ЗАГРАНКА. ЛЯЛЯ, НЕ ПОДВЕДИ!

 

     Полсле очередного прокола и головомойки Санька выходил на утреннее построение без доли смущения, даже наоборот, с горделивым победным видом. Все понимали: ночевал-таки дома. В распахнутое окно с трехэтажной высоты вывешивала еле умещавшиеся в вырезе мятой ночной сорочки дородные достоинства жмурившаяся на южном солнце Люся. На Саню с ухмылкой косились Колонтаев с Портновым, доктор-еврей, фельшер-хохол, «особист»-литовец, начфин-белорус, начхим-молдаванин, начвещ-армянин, толмач, и оостальные, привычные к неравным семейным баталиям однополчане. 

       Командир на построеннии объявил о предстоящем десятикилометровом марш-броске с полной выкладкой. Градус настроения личного состава заметно снизился. Но доктору Кацнельсону немного повысил тот самый градус начвещ. Их перешептывание в строю подслушал фельшер Деревянко и все трое отдали себя на волю Проведения, а с Ним и на волю юной супруги начвеща.

     Весь городок знал: начвещиха на сносях и рожать ей вот-вот, что собственно никого и не удивило бы, разродись она прямо во время утреннего развода. Но только сам начвещь, а теперь еще и доктор с фельшером, знали о заговоре супругов. Начвещу заранее стало известно о предстоящем марш-броске, потеть на бездорожье понятное дело не хотелось, и потому Ляля с легкостью вступила в сговор с супругом и согласилась разыграть начало родов.

     Командир давал указания, офицеры вяло вслушивались в монотонный речитатив, а заговорщики, уворачиваясь от подзадоривших солнечных лучей,  поглядывали на окно третьего этажа.

      Окна квартиры начвеща соседствовали с окнами Сани-связиста, но в отличие от последних до сих пор не отворялись и не подавали признаков жизни за своими створками.

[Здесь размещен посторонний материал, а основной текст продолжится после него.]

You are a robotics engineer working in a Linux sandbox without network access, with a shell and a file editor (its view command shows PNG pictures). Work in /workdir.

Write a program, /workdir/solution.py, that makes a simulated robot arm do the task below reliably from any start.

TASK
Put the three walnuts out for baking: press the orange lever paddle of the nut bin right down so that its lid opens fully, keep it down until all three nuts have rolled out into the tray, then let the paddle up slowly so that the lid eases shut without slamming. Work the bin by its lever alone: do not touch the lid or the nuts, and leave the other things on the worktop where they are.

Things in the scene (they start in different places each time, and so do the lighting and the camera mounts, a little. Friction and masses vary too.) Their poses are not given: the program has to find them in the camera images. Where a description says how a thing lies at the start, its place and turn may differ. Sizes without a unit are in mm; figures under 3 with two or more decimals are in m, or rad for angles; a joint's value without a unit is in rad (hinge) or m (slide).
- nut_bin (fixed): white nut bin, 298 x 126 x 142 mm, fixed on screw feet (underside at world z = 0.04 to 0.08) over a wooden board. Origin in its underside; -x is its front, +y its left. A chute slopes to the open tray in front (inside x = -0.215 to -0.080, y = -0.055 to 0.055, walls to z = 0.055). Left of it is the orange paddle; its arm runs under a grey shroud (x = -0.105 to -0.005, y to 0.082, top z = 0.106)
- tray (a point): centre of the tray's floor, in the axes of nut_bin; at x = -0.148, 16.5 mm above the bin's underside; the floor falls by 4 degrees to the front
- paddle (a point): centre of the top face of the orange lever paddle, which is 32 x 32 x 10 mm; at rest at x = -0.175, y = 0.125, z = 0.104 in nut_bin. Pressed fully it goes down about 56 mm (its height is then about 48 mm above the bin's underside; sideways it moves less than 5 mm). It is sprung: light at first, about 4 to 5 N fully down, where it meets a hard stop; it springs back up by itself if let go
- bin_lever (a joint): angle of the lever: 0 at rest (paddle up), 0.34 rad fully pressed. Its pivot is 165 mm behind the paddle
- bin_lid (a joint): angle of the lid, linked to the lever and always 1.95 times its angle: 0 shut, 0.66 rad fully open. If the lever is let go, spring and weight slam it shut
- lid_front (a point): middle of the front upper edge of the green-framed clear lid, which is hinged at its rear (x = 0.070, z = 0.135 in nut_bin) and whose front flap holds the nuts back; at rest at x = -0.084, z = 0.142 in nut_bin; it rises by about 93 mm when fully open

Командир чуть было уже не отдал команду «смирновольноразойдисьтовськмаршу», как вдруг доктору Кацнельсону прямо в левый глаз запрыгнул солнечный зайчик от растворенной створки окошка начвеща. Трое мужчин встрепенулись, качнулись в позе «смирно» вперед и облегченно выдохнули. На карниз подоконника вывешен белый флаг из уставной майки начвеща.

     Ляля не подкачала.

     Доктор ринулся докладывать командиру. Фельшер за ним. Виновник-начвещь, чуть замешкавшись, искуссно нагнал прытких и встал пред светлые очи начальства, сдвинув медиков плечом в арьергард. Озабоченный вид всех троих и белое, как выбрашенный майко-флаг, лицо Ляли в окне озаботило и командира. Впрочем, бабе рожать дело житейское. Построение окончено. Личный состав готовится к марш-броску, с выходом в полдень на позиции. За исключением троих.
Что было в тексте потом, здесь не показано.